Well, the last few weeks have been a struggle. I see my weight drop and then jump right back up. It seems as if I have lost the same few pounds over and over. I have looked back at my food logs and I have not cheated on the days that I saw a rise...or starved myself on the days that I saw a dip....I'm just flucuating 5 pounds different from day to day. I talked to my husband and he said that because we are so big, that our fluid retention will do that...and that when he lost 150 pounds a few years ago...until he dropped down he flucuated 5-10 pounds daily....arrggghh. He said that for him at about 210 down, the scales were more true for him. I plan on researching this tonight to see if he was feeding me a line!

On a good note....I actually measured myself......it has been about a month since I last did it. I have quite a few inches. If I actually add them all together....like 7 inches. Woo hooo!

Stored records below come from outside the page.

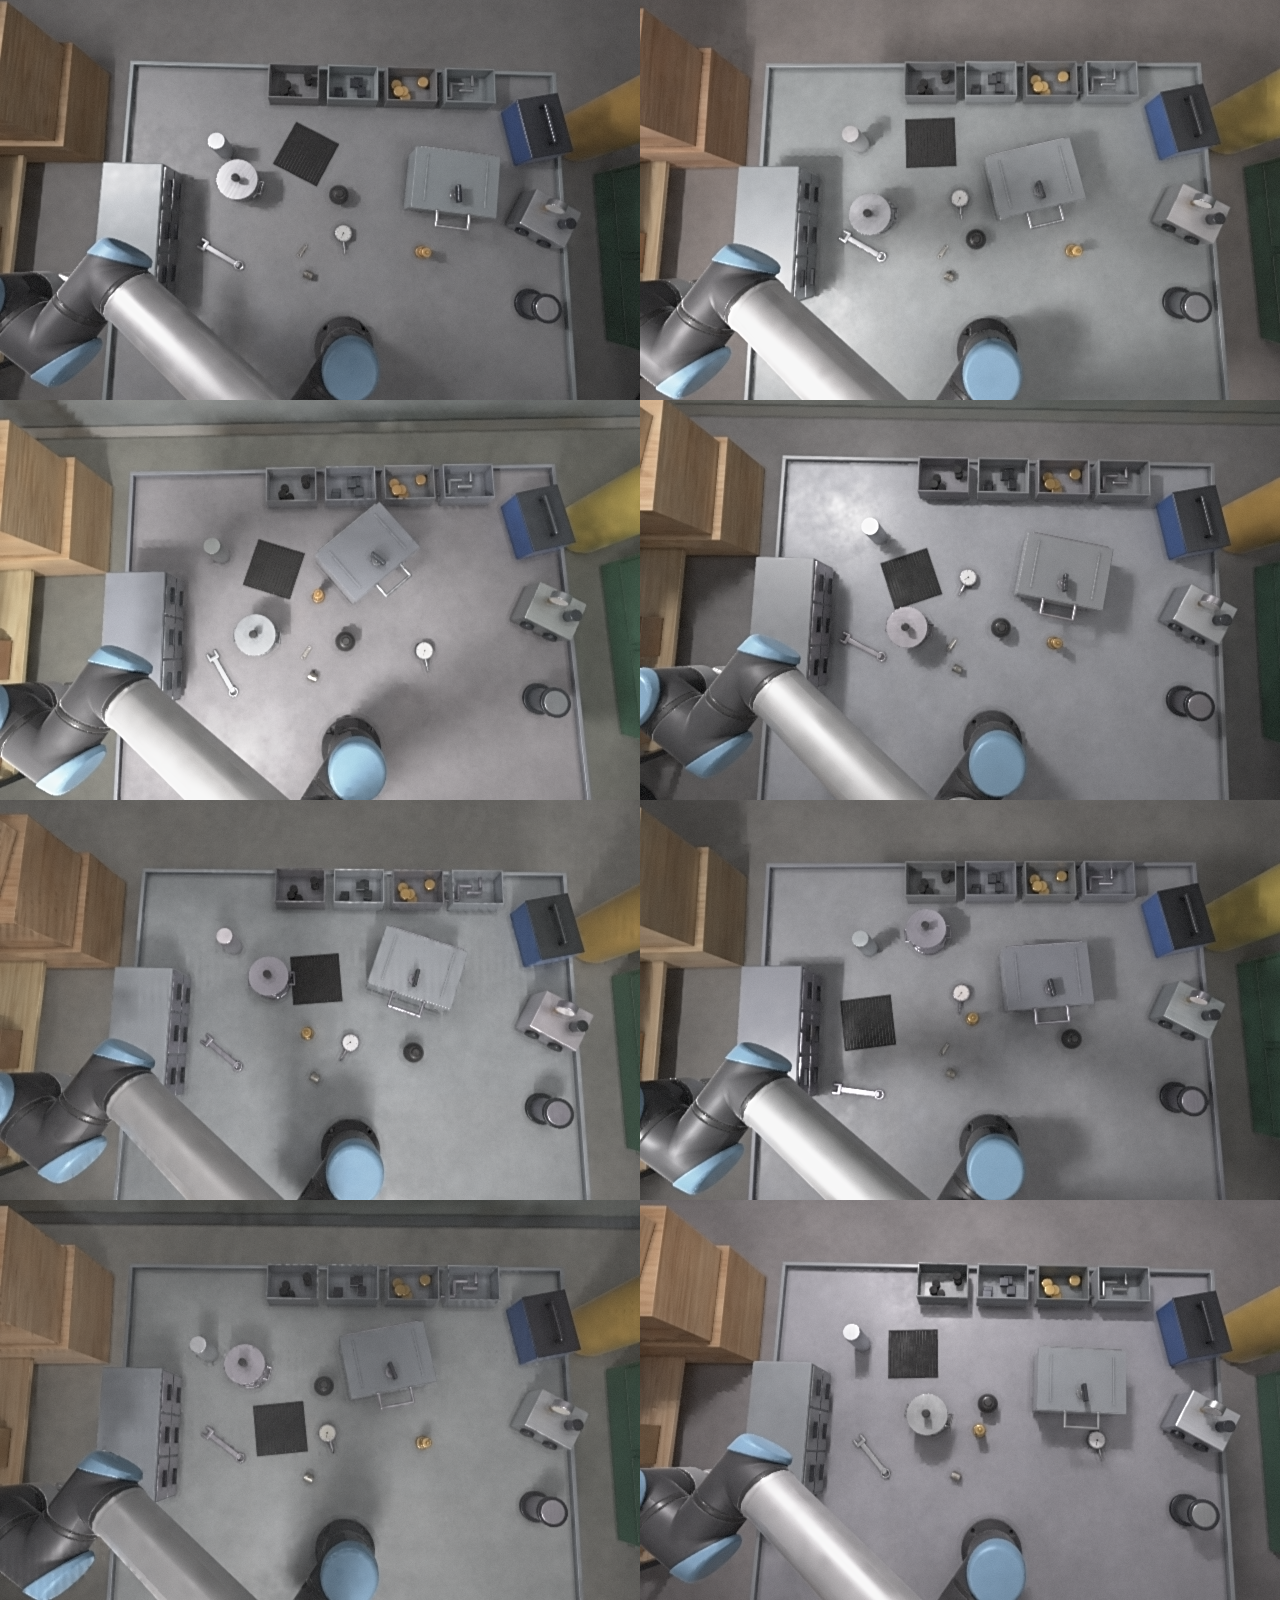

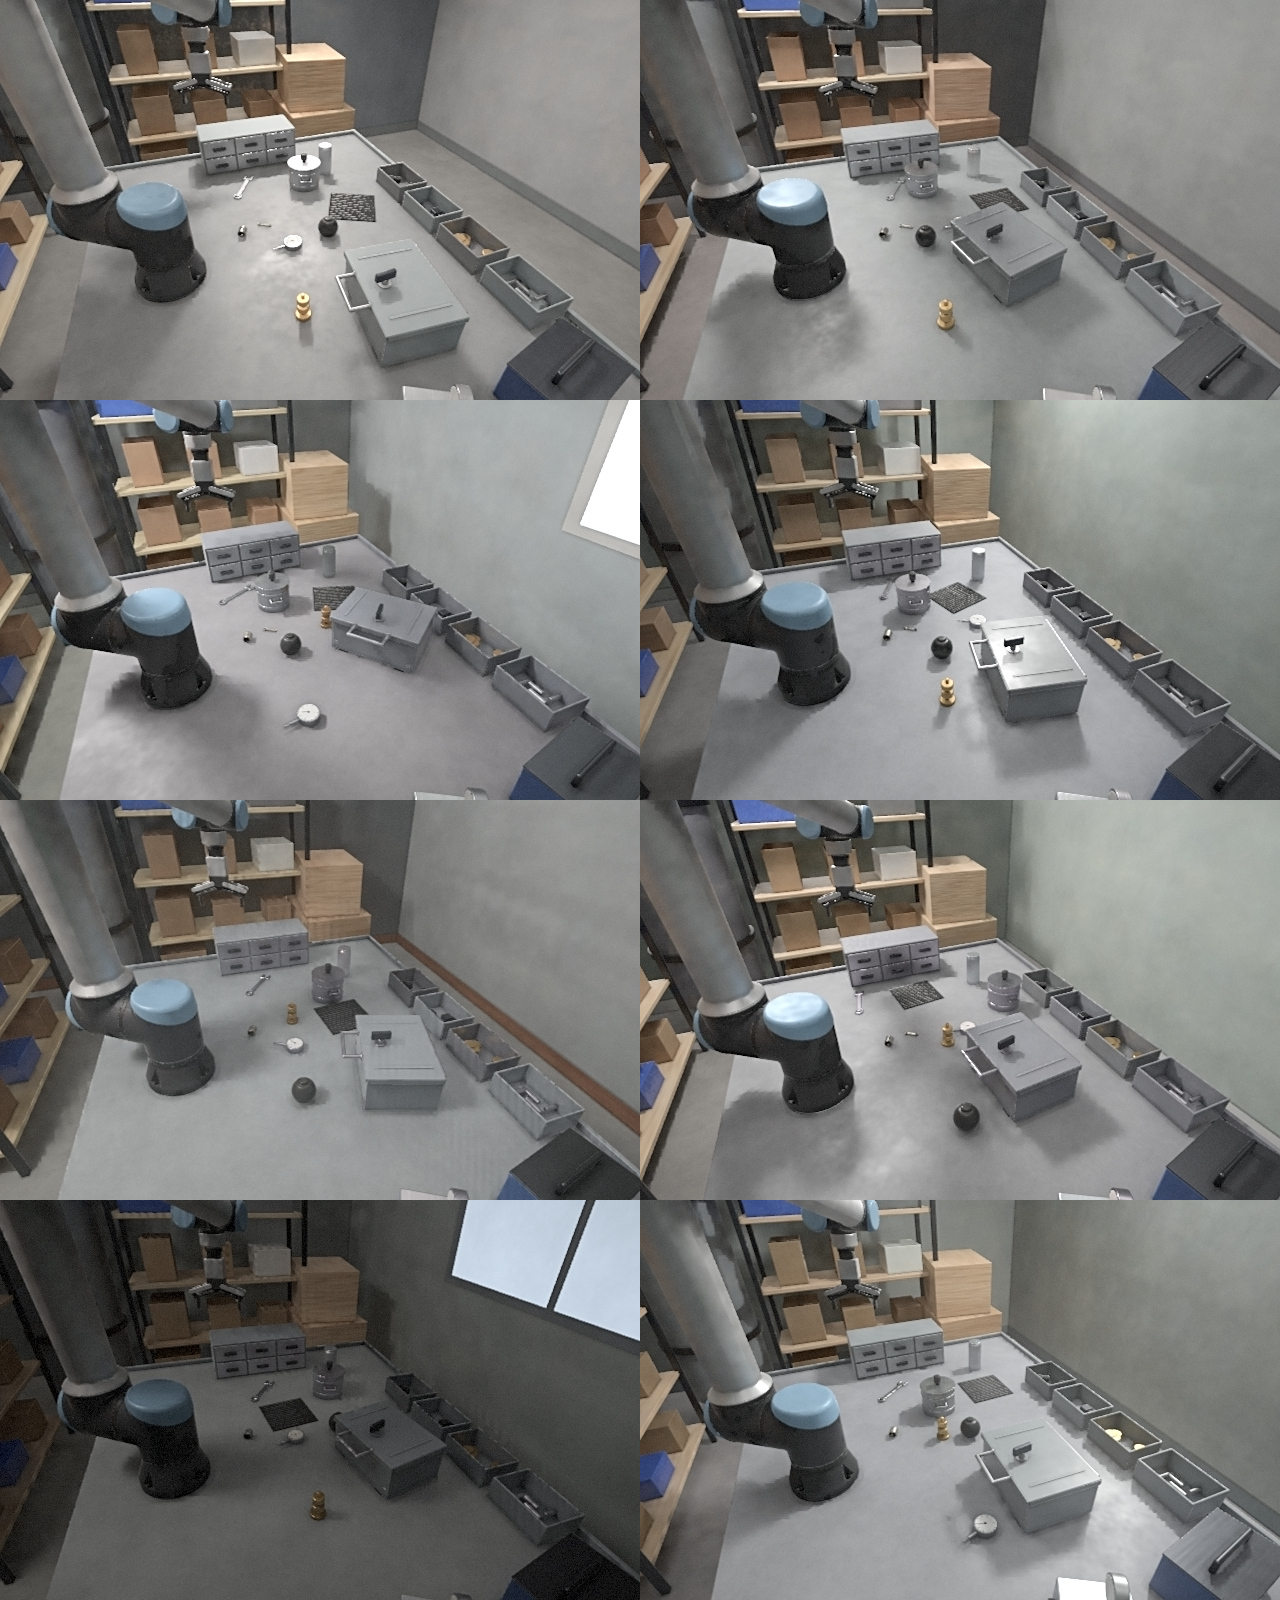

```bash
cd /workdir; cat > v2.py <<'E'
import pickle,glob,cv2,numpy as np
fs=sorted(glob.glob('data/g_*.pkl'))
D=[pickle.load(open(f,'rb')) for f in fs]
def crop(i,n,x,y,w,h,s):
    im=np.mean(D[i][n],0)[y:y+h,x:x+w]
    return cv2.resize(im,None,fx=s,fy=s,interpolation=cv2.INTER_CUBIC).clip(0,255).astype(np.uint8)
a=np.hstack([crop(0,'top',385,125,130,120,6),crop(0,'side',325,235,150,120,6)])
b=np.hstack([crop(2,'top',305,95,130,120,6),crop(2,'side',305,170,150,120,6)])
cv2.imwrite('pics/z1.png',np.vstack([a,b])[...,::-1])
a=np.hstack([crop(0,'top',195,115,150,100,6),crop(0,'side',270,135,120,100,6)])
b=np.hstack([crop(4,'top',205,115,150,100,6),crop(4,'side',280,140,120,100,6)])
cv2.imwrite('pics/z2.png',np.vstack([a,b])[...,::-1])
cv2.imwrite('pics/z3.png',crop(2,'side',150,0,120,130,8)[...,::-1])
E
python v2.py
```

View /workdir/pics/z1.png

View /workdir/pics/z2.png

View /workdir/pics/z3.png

I'm really not to tempted to eat bad things. Which I find really cool.....I only wish that I could snap my fingers and have this done. I guess though that I am training my body how to proceed so that when I lose it I can maintain the loss!

Sunday, February 12, 2006

Well Again

This past week has been rough. Today, 8 days after the flu hit, is probably the first day that I haven't felt sick at all (thus far). We actually went to the gym and did a light workout yesterday. It felt good. However, I know I didn't work out to my full potential. BUT.....I got my feet wet and got back into it.

We got about a foot of snow last night. Today when Todd and I went out to shovel, we realized how much more in shape we are....after only one month of working out. We didn't get winded or overheated. We didn't have to stop and rest every couple shovels of snow (and it was a wet heavy snow today). It was a good thing to see.

My weight has been all over the board. The day before we got sick, I was down to 235. I was tickled! Then the next day I was back up at 240. I didn't eat much the first couple days and dropped back to 235. I went back up to 240 toward the middle of the week...and then started dipping again. Then yesterday, I was right back up there. ARRGGGHHH


Sunday, February 05, 2006

Injury

Well, I have been religious about goign to the gym and/or doing cardio at home. BUT about a week ago, I noticed this unnatural bump on my foot...hard....hurts when touched...REALLY hurts when pressed....right on the top of my foot. So, I think I will probably have to head to the doctor. Although right now it isn't too bad. WHen it first happened, I switched from the treadmill to an elliptical trainer (lower impact) and it seemed to help...(I at least didn't notice it all that much) THEN on Friday, I really noticed it again (coincidence that I was on the treadmill for my 10 minute warm up?...hmmm) It seems to have gone down over the weekend. BUT, I don't want to injure myself...the point is HEALTH......lol

BUT honestly, I feel that even if the doctor prescribes me to stay off my foot, I will probably still work out....trying to take it easy on that foot. I am so determined to do this this year.

Saturday, February 04, 2006

Cravings

I am just wanting to gorge myself on food. No particular craving. I'm just soo hungry. I don't suffer from cravings...however, I do just get incredibly hungry at 'that time of the month. I'm fighting it though.

I'm concerned about my foot. I have a hard knot sitting ontop of my foot...it hurts when it is touched and even more so when something applies pressure to it. I am going to make an appointment with the doctor. I'm afraid they will say stop exercising...which for me right now isn't an option!

Thursday, February 02, 2006

Worked out lightly today, only because I gave myself a rip roaring workout yesterday! Yes, I'm sore today! :-) (sore is a good feeling....means I'm doing something).

After we worked out today we went to Hoss's. I got the salad bar but stumbled with it came to the cake. I got a piece and enjoyed every bite. Part of me feels bad because that was totally useless calories. The other part doesn't feel bad, last night I struggled so much with getting a late night snack....and perservered. No, I know I can't reward myself for every 'triumph'. But if I want to do this forever, then I need to allow myself to be human every once in a while.